Background Acute myeloid leukemia (AML) harboring TP53 mutations is notoriously challenging to manage, frequently showing resistance to conventional chemotherapy and resulting in poor prognosis. The potential benefits of allogeneic hematopoietic cell transplantation (allo-HCT) for patients with active disease remain poorly defined.

Methods Using the EBMT registry, we collected data from 83 centers who participated to the study. The analysis included 183 adult patients with TP53-mutated AML with active disease who underwent their first allo-HCT .

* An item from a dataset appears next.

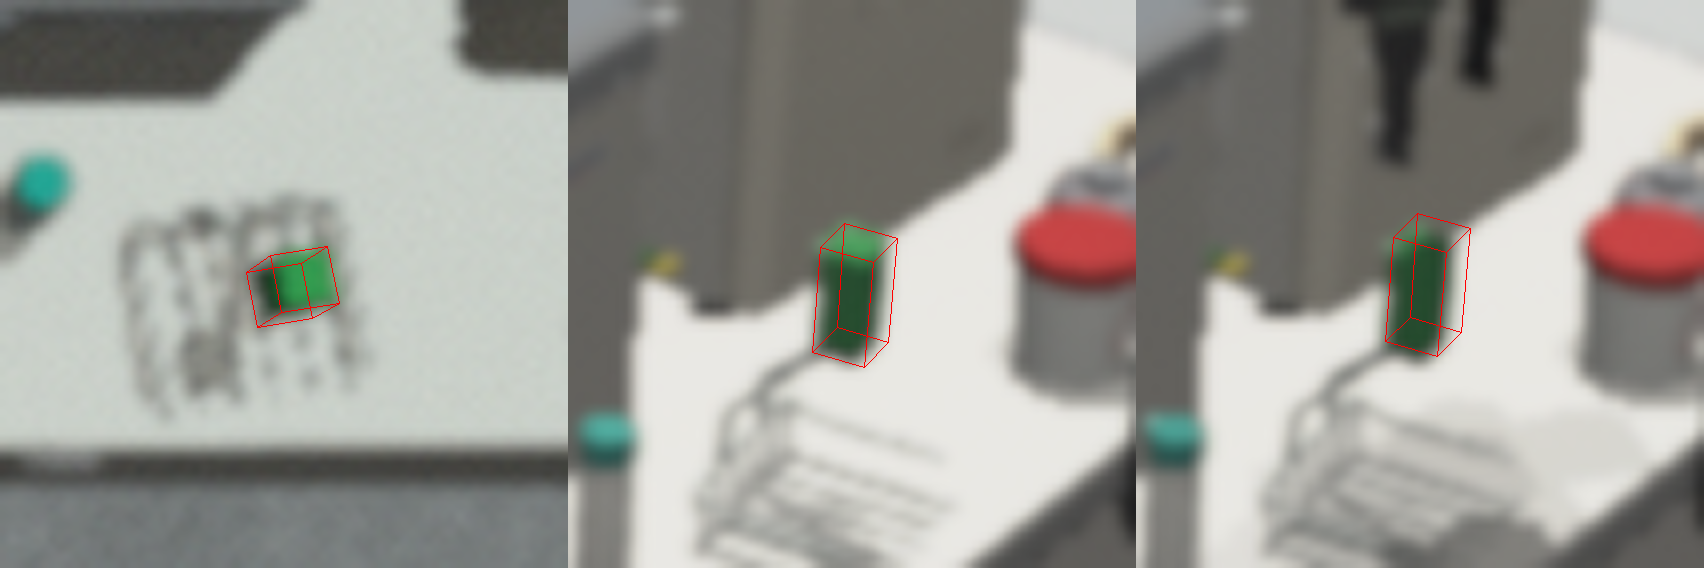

Results Among the183 patients, 121 had de novo AML, and 62 had secondary AML. Primary induction failure occurred in 141 cases, while 42 patients experienced relapse or disease progression. The median patient age was 60.3 years (range 52.4–66.2). 64% were male. Donors had a median age of 36 years (range 26.2–47.9), and 71% were male.Transplantation strategies included 41 haploidentical transplants (Haplo), 43 matched sibling donor transplants (MSD), and 99 matched unrelated donor transplants (UD 10/10). Conditioning regimens were reduced-intensity in 92 patients and myeloablative in 87. For graft-versus-host disease (GVHD) prophylaxis, 107 patients received anti-thymocyte globulin (ATG), 37 were given post-transplant cyclophosphamide (PTCy), and 8 received both ATG and PTCy. The HCT-CI scores of 170 patients were distributed as follows: 34 patients (20%) scored 1-2, 114 patients (67%) scored 2.5-3.5, and 22 patients (13%) scored 4-6. Scores were missing in 13 patients.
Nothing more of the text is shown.